Questions for Literary Analysis

Themes are messages or ideas in a story. Usually themes are some beliefs about life or life experiences the author is trying to express to the reader. Examples: honesty, death and dying, love, importance of family)

What are some of the themes in the story?

Symbolism is the practice using an object, place, person or words to represent an abstract idea in a story. When an author wants to suggest a certain mood or emotion they use symbolism to hint at it, as oppossed to just saying it.Examples: flowers can represent romance, fog might represent a bad omen.

What are some of the symbols in the story?

Imagery is descriptive language authors use to create a picture in the reader’s mind. Imagery usually involves the senses: sight, taste, sound, touch andsmell. Examples: ‘the tangy taste of lemon’ ‘the loud ringing of the bells’, ‘the red and gold sunset’)

Identify some examples of how the author used imagery in the story.

 

Questions for Reflection

Directions:  Have  students discuss the following questions.

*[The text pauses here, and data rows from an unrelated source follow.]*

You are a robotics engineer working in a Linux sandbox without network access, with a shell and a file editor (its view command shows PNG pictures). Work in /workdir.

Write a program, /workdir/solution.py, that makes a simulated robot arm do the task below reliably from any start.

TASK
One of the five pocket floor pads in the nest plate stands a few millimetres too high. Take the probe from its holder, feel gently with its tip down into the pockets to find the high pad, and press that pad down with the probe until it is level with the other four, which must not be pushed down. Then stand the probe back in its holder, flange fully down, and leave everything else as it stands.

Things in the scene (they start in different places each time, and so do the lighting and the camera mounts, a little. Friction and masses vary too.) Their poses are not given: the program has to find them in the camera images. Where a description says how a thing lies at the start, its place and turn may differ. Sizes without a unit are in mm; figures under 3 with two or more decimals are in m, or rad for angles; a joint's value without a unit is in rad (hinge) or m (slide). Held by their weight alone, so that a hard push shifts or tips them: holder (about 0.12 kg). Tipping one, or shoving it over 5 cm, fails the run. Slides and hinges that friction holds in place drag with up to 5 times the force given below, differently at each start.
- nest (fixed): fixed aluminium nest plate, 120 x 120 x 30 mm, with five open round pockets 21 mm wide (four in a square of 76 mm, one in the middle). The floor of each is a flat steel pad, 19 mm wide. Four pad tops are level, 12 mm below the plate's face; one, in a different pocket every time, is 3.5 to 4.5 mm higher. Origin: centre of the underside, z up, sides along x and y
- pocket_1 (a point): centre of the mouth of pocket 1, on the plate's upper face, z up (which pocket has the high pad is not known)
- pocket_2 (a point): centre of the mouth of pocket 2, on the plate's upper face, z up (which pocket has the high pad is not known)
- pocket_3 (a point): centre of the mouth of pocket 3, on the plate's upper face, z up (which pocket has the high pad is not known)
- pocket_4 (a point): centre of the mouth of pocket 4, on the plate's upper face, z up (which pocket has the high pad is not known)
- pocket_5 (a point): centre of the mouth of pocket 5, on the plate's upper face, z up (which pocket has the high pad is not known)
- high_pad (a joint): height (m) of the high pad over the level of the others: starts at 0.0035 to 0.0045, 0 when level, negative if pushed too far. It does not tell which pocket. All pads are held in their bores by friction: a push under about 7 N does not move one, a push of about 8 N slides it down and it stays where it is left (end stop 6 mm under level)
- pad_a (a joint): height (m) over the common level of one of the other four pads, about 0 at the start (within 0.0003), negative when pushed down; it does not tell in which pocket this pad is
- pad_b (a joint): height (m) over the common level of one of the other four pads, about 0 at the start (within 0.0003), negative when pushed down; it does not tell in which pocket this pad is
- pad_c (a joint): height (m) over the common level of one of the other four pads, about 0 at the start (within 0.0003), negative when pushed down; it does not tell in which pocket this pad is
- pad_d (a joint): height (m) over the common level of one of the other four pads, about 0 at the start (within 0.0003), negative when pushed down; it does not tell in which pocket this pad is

  1. The stranger says to George, “Oh, we make it our business to know a lot of things,” the stranger said easily.   Who is the “we”  the stranger is referring to? 
  2. George opened his mouth to ask how this stranger could know his wife’s name, but the fellow anticipated him. “Don’t ask me how I know such things. It’s my business to know ’em.” What  do you think his  business is?
  3. After George told the stranger his wish, why did the stranger react the way he did? (Why that’s wonderful!) In your opinion, should he have reacted differently?  Were you surprised by this response? Why or why not?
  4. When George tells the stranger, “they need me here.”  Who needs George and why do they need him? 
  5. Do you think George needs those  people?  Why?
  6. When George Pratt asks for his life back, the stranger tells George Pratt,  “You got everything you asked for. You’re the freest man on earth now.”  Give some examples of  how George is “free”.
  7. In your opinion, What is the Greatest Gift?
  8. At the end of the story, George thinks perhaps it was all a dream. What do you think happened to George?  Why?
  9. What have you  learned from this story?
  10. The stranger says to George, “Oh, we make it our business to know a lot of things,” the stranger said easily.   Who is the “we”  the stranger is referring to? 
  11. George opened his mouth to ask how this stranger could know his wife’s name, but the fellow anticipated him. “Don’t ask me how I know such things. It’s my business to know ’em.” What  do you think his  business is?
  12. After George told the stranger his wish, why did the stranger react the way he did? (Why that’s wonderful!) In your opinion, should he have reacted differently?  Were you surprised by this response? Why or why not?

Writing Assignment 

Directions: Have students choose a topic from below and write an essay to share with the class.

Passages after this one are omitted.